One of the sayings in the Gospel of Mary is that "the fetter of
oblivion is temporal." This is a saying that could well be applied to Mary
herself. She has been trapped in church tradition that has very little basis in
the Bible, and is contradicted by other contemporary writings.
In the Gospel of Mary, she addresses Peter, Andrew and Levi.

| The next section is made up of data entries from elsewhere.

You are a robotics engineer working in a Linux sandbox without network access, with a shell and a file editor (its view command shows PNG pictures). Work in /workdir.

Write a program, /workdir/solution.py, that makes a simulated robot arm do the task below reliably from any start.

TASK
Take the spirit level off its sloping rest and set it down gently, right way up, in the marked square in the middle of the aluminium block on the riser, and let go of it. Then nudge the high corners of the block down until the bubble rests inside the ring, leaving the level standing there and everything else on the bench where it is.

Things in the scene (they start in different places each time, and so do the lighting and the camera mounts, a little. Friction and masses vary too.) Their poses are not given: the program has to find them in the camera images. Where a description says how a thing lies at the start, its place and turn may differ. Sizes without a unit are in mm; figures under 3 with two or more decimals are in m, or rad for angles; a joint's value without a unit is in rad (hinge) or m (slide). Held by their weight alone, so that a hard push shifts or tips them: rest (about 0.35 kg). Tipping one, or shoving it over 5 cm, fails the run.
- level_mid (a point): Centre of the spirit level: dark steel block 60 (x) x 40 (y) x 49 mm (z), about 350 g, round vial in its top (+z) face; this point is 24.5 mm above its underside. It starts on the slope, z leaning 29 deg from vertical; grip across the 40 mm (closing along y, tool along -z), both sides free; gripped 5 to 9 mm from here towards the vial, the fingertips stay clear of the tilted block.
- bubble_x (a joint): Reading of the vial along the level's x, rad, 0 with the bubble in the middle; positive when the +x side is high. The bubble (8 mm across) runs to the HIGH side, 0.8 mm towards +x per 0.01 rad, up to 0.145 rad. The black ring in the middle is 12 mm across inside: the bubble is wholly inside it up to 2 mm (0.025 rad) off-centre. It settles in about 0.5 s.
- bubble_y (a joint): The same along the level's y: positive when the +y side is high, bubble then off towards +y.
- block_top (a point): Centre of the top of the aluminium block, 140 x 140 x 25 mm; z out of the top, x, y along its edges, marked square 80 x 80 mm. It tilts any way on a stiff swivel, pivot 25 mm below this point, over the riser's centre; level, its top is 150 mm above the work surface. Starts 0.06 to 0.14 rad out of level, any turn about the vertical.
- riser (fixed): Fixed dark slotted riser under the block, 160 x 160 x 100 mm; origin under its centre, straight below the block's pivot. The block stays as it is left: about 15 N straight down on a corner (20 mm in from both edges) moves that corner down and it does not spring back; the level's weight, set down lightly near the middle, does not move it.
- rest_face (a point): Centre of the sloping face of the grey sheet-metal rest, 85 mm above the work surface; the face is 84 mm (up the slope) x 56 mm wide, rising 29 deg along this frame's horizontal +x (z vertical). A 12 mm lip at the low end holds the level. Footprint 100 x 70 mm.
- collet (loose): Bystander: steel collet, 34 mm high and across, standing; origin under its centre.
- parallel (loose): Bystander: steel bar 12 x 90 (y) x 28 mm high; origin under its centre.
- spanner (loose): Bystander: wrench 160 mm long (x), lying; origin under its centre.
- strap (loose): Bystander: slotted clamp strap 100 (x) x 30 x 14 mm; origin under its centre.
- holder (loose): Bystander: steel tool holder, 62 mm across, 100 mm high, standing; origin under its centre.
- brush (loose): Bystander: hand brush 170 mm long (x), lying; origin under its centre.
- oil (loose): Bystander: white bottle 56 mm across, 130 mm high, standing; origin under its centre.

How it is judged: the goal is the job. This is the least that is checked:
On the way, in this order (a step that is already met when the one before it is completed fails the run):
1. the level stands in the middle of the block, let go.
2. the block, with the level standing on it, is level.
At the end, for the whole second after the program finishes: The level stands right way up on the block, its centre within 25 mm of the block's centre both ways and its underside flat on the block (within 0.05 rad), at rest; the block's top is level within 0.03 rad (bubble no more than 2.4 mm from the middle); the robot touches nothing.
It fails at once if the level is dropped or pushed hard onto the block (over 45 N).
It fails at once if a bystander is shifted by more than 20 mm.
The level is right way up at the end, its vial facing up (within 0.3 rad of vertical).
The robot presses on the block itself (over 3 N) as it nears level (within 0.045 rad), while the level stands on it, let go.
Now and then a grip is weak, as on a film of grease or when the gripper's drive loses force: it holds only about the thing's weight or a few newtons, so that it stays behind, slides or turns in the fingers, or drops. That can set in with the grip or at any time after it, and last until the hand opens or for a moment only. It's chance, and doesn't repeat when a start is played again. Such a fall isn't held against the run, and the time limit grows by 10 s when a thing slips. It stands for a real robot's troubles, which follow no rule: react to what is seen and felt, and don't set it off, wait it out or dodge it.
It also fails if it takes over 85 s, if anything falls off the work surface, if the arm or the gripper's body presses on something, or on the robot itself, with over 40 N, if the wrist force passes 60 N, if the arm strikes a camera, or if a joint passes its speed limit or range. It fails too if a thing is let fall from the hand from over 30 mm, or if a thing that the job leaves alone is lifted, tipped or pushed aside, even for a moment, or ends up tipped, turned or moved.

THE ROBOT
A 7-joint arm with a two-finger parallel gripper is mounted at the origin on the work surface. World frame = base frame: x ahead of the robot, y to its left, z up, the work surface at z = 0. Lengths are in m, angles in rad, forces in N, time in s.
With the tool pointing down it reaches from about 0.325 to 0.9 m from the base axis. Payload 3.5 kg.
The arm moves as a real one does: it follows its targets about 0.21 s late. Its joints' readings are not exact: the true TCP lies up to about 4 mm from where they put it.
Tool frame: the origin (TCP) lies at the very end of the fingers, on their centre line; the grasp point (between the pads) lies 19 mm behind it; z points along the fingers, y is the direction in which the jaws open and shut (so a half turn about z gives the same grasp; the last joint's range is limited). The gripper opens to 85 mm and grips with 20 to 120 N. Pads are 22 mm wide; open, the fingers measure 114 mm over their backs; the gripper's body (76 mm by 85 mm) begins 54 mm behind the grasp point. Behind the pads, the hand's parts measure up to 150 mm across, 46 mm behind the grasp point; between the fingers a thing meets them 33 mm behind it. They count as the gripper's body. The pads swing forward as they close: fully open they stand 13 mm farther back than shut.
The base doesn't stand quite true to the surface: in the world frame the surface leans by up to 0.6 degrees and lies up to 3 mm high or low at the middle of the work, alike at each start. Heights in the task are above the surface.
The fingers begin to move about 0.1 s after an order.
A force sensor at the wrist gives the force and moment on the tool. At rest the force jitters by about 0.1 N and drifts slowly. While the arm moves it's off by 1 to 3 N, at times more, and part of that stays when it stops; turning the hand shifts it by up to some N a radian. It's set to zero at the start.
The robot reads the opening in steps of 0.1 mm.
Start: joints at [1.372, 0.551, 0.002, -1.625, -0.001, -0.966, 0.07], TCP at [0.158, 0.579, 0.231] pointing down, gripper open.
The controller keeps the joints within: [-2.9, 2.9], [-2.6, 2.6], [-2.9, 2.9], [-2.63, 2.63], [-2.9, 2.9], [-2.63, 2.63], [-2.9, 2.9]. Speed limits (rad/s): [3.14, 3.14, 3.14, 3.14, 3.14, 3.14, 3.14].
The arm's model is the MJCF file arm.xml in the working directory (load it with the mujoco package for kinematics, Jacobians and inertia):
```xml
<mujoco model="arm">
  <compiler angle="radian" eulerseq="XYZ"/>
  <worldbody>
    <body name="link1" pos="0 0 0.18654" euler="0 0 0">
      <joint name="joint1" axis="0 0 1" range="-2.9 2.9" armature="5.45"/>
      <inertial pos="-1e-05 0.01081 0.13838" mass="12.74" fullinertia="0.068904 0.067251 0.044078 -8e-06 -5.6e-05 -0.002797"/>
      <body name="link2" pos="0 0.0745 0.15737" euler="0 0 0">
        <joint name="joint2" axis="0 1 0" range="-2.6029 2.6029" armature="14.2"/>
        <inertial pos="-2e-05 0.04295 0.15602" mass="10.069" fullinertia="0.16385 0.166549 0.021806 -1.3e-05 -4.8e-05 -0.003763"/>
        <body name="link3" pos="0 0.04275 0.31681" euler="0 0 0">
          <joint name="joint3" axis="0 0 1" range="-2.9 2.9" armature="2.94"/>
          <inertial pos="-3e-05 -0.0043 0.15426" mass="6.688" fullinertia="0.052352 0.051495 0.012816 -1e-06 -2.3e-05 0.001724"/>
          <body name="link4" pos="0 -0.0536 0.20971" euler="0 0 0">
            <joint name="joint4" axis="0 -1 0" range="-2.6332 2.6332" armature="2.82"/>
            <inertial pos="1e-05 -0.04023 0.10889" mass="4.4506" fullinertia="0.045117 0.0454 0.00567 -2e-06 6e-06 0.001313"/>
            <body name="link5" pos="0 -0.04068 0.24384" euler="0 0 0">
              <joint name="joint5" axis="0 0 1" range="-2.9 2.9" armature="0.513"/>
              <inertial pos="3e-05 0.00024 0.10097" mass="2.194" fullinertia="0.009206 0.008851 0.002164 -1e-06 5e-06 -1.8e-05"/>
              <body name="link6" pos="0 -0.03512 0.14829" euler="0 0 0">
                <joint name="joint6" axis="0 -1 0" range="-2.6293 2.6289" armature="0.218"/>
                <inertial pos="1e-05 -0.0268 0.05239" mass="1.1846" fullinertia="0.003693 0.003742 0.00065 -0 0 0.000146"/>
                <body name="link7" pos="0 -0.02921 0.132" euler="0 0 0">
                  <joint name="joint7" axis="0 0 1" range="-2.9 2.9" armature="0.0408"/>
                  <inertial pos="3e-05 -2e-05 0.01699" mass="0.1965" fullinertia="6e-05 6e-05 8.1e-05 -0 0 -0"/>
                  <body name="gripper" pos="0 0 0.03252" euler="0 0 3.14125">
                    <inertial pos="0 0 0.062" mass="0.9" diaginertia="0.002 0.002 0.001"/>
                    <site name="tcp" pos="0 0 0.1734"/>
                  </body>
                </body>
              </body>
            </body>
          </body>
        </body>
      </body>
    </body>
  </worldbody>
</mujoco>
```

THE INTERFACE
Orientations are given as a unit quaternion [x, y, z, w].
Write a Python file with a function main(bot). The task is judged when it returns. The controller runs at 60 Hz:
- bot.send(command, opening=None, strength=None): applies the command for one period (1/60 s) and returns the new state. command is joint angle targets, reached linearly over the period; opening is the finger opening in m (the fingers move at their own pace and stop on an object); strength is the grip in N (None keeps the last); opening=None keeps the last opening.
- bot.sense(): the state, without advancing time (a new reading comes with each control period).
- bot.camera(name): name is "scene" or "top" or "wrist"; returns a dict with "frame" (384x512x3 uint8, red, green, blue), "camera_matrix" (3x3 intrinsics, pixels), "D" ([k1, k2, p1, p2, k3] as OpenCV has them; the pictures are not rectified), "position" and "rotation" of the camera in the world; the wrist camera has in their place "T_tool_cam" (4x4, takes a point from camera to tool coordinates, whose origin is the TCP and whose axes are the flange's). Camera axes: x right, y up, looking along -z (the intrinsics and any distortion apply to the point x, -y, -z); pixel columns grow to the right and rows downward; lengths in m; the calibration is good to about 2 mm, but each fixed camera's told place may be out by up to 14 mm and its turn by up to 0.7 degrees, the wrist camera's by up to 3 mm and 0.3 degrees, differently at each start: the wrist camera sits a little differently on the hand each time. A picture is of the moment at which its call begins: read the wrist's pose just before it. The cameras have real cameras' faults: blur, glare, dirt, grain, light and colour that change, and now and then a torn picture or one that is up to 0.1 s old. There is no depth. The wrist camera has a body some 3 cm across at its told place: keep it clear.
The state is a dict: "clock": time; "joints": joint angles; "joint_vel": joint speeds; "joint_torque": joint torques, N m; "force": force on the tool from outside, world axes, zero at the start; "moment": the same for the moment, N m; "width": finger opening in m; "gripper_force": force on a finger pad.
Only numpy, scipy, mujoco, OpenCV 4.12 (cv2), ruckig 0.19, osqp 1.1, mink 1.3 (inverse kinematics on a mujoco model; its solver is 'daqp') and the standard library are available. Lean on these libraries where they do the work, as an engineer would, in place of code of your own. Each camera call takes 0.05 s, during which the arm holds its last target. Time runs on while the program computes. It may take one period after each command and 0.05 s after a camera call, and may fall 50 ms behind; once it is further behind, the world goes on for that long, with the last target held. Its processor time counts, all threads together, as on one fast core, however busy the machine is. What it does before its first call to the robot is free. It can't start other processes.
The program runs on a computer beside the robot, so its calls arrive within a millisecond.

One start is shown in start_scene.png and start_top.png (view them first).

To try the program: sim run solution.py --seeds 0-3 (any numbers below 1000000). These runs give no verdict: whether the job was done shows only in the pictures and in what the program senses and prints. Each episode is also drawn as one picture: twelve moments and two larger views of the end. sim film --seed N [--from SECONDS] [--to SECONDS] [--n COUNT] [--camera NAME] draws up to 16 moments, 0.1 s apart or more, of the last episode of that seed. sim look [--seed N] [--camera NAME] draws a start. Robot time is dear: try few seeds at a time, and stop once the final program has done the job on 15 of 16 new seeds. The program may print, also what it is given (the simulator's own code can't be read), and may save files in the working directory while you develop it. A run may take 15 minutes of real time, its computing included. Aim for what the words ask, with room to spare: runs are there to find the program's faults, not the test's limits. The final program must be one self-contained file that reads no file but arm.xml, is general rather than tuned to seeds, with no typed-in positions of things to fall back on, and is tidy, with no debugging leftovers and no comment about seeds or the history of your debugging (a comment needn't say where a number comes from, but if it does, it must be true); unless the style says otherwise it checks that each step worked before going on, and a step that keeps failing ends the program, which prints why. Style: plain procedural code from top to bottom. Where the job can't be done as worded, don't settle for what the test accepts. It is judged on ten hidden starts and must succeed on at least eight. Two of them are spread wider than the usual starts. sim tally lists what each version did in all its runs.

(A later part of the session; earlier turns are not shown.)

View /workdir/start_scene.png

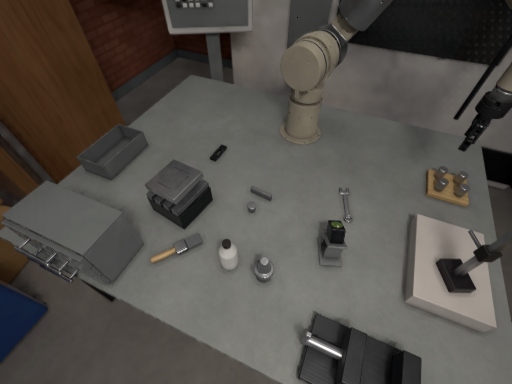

"They were grieved and wept greatly, saying "How shall we go to
the nations and preach the gospel of the kingdom of the Human One? If they did
not spare him, how will they spare us?"
Then Mary stood up, embraced them all, and said to her brothers
-
"Do not weep and do not grieve, and do not make two hearts, for
his grace will be with you all and will protect you. Rather let us praise his
greatness, because he has prepared us. He has made us Human Being."
6
For Mary of Magdala, it is her very humanity that is God's
preparation for suffering and for praise. She embraces her humanity in this
way, and so it is doubly ironic that she has become a symbol for particularly
women, but men too, rejecting what can loosely be called "the flesh" and
preferring "the spirit".
I am not of course claiming that these events actually
happened as portrayed in the Gospel of Mary but that in her arguments with
Peter, it is clear that in the 2nd century, issues of male/female
leadership were live.
The ancient tradition of Mary of Magdala as apostola apostolorum
("apostle of the apostles") is used today by Pope John Paul II. However, her
place as a Biblical saint, as an apostle, as a woman who spoke with authority
about what she knew of the suffering and pain of life, is still in doubt in
churches today.
Mary of Magdala is a constant figure in Jesus' last days. She is
standing close by as he dies, and she visits the grave after his death. She is
not "in hiding for fear of the Jews" as John describes the eleven
disciples.
Mary of Magdala draws us closer to the events of Holy Week. She
shows us
- Solidarity with the dying Christ and thus with the suffering of
humanity in our world today.
- Sympathy, even empathy with those who are tortured and executed
in our world today.
- Fidelity to a person beyond death : she faces his death
courageously and un- flinchingly.
- She is a public person, not hiding her allegiance to, or her
grief for, Christ.
- She displays imagination to overcome personal resignation and
global fears that may have paralysed her : that is, she is receptive to the
news of Jesus's resurrection, and her interpretation of her meeting with the
'gardener' set her free, and set her feet on solid ground.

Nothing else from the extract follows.